This week a new package called sodium was released on CRAN. This package implements bindings to libsodium: a modern, easy-to-use software library for encryption, decryption, signatures, password hashing and more.
Libsodium is actually a portable fork of Daniel Bernstein’s famous NaCL crypto library, which provides core operations needed to build higher-level cryptographic tools. It is not intended for implementing standardized protocols such as TLS, SSH or GPG, you still need something like OpenSSL for that. Sodium only supports a limited set of state-of-the-art elliptic curve methods, resulting in a simple but very powerful tool-kit for building secure applications.

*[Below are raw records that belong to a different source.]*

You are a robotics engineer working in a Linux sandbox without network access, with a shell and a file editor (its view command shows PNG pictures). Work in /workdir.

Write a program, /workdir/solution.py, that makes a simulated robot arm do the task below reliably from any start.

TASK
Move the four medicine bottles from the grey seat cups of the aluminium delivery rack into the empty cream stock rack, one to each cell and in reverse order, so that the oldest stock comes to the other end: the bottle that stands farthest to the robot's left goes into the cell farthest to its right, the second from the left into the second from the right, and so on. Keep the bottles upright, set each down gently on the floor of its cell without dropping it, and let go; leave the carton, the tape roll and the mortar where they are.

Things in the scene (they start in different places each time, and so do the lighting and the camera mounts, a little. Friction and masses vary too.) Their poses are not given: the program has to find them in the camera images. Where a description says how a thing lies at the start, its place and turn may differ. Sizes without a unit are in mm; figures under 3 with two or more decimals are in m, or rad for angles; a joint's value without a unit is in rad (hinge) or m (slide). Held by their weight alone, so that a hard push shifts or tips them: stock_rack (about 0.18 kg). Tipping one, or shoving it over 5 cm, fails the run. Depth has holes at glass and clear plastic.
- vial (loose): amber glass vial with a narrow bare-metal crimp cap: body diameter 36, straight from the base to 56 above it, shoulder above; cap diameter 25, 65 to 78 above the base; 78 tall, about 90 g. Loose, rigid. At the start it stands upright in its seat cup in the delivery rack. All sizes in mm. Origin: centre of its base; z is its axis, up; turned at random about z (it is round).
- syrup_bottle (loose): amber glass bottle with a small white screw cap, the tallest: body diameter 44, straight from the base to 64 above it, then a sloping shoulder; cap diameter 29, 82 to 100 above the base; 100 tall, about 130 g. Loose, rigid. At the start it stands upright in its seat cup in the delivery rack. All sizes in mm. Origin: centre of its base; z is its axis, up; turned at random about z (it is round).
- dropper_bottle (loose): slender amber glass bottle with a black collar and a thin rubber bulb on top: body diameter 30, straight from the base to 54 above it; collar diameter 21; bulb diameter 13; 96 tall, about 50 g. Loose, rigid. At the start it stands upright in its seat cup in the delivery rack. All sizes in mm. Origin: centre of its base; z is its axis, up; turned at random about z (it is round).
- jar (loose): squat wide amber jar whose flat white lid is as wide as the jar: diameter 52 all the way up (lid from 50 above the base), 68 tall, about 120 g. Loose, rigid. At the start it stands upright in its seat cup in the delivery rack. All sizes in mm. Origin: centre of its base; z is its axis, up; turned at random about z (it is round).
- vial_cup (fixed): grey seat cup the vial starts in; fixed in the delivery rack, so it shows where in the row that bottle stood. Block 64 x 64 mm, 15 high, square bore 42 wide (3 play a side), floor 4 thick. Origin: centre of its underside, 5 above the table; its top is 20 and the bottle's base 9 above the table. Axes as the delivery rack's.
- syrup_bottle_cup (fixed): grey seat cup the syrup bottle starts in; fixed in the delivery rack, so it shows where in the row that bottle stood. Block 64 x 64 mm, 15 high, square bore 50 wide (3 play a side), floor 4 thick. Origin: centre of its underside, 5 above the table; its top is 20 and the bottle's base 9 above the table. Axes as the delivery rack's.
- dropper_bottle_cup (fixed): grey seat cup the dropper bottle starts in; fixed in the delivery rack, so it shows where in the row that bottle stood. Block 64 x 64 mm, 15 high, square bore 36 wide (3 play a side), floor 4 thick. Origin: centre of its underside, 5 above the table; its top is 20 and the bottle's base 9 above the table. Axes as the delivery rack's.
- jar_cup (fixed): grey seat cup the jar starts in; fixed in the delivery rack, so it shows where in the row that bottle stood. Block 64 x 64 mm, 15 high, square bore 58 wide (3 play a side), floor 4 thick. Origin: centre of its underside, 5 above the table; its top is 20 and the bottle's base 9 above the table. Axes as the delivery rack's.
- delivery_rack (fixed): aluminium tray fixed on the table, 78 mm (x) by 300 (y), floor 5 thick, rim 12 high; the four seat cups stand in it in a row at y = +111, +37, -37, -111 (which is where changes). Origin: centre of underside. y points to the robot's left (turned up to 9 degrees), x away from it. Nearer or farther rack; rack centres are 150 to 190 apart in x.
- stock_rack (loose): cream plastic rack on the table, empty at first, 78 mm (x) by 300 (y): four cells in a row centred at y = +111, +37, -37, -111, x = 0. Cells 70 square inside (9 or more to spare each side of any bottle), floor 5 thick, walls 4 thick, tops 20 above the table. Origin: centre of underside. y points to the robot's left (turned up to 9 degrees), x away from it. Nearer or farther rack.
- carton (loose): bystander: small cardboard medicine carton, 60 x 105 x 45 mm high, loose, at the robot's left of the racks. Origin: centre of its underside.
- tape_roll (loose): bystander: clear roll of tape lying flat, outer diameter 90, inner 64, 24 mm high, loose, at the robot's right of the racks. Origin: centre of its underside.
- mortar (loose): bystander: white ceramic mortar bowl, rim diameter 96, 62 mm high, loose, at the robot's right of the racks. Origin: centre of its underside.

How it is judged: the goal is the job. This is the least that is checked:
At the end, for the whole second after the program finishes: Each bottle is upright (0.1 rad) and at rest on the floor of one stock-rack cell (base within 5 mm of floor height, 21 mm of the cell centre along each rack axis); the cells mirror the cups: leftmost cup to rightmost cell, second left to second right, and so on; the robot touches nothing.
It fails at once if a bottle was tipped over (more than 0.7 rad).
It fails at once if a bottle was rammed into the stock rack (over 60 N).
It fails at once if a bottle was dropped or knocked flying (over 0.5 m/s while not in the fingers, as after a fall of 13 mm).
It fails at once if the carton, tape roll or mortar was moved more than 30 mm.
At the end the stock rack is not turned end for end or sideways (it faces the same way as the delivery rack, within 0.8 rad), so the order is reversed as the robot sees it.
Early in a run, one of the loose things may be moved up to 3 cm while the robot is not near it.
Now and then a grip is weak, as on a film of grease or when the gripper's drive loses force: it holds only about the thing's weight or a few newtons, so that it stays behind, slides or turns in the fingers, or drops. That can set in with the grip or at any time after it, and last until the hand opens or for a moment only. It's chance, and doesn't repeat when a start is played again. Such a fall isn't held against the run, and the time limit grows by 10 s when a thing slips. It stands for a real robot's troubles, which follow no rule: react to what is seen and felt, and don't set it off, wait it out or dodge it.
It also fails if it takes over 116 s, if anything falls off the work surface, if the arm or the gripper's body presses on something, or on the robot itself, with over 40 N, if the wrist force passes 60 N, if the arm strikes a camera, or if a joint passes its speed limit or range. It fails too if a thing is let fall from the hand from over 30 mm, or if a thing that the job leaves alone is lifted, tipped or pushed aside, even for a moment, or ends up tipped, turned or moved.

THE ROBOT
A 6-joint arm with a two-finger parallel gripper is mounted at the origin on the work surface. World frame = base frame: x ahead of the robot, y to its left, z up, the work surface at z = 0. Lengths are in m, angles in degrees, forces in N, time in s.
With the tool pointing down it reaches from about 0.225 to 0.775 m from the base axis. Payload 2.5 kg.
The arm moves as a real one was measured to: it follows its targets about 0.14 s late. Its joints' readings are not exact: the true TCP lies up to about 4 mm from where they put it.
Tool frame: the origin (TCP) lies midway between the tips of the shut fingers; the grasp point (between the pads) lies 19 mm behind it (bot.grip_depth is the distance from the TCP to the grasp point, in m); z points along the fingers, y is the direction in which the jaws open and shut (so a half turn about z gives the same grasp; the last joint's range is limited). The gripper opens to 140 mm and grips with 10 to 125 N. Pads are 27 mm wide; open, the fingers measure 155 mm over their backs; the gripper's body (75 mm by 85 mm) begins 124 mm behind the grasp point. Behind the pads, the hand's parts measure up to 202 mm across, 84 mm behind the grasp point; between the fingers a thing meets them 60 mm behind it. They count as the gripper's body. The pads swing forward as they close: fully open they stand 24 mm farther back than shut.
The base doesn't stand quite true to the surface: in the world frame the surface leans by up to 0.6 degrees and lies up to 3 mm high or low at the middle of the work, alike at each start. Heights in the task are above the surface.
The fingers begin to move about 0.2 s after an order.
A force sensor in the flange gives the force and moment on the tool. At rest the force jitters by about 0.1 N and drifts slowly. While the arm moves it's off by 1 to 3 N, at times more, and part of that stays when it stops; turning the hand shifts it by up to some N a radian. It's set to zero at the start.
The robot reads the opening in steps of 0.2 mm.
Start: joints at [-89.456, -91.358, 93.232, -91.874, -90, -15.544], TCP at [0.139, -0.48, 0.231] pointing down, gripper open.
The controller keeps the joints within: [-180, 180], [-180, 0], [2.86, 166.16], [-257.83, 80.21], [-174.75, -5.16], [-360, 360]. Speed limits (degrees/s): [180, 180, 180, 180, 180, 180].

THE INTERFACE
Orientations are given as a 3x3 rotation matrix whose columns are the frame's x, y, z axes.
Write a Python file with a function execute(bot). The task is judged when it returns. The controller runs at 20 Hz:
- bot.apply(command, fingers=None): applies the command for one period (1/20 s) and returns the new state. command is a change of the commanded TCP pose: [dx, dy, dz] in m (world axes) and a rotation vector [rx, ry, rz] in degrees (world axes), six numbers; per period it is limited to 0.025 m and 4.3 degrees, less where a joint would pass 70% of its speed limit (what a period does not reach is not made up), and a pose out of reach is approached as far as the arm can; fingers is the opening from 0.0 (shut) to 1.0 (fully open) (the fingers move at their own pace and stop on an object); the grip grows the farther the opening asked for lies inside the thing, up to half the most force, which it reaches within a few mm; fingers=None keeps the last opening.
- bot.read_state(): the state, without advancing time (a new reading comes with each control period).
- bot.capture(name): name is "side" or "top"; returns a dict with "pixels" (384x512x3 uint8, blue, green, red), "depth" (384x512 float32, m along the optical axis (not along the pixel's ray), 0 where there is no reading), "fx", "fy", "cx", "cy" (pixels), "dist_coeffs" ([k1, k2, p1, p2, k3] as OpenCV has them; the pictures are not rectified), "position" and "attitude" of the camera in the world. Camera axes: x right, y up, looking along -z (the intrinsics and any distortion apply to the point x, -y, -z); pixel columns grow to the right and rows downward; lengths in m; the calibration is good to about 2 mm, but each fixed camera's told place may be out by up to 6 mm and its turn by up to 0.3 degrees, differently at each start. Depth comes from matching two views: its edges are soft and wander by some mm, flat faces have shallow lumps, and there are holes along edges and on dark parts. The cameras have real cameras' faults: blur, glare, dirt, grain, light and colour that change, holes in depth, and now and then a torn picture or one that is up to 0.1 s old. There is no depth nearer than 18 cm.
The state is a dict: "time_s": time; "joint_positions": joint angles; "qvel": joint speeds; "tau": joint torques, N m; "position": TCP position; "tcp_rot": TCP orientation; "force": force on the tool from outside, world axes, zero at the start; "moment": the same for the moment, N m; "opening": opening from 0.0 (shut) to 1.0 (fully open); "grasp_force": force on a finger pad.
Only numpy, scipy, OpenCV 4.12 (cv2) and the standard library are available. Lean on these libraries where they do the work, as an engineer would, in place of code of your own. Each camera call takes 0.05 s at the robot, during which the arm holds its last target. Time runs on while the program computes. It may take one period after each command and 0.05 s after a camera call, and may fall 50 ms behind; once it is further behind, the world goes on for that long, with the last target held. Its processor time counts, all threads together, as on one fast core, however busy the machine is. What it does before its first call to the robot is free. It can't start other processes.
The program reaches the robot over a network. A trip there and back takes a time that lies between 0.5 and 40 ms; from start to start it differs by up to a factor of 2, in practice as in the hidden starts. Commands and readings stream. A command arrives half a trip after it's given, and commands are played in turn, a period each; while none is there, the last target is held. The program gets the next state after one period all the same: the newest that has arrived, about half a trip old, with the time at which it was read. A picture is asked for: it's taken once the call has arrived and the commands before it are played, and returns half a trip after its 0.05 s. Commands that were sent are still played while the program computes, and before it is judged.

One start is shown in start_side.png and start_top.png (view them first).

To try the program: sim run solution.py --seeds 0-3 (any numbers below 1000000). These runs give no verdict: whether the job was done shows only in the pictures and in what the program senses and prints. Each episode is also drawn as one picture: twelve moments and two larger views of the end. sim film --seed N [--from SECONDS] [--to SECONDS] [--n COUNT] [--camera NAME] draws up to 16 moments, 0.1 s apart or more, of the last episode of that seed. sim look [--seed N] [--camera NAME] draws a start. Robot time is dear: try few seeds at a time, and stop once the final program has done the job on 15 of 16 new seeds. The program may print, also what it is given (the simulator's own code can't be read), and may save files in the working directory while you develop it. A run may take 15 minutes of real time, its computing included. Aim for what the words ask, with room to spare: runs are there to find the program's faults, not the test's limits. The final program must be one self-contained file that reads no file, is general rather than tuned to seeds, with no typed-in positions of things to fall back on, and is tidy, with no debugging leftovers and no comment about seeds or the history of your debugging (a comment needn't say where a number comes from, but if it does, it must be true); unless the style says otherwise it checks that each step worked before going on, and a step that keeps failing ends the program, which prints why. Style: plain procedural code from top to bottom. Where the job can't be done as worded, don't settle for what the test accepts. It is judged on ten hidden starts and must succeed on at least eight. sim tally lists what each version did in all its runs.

Getting started with Sodium
The package includes two nice vignettes to get you started:
- Introduction to Sodium for R: basic hands-on introduction to the sodium R package. Gives an overview of the available encryption methods and examples of how to use them
- How does cryptography work: a conceptual intro on cryptographic methods with examples from Sodium
If you always wanted to understand how encryption works without getting a degree in computer science, check out the latter. The basic techniques are easy to understand because cryptographers have done a great job at abstracting the mathematical details into simple hash functions and Diffie-Hellman functions.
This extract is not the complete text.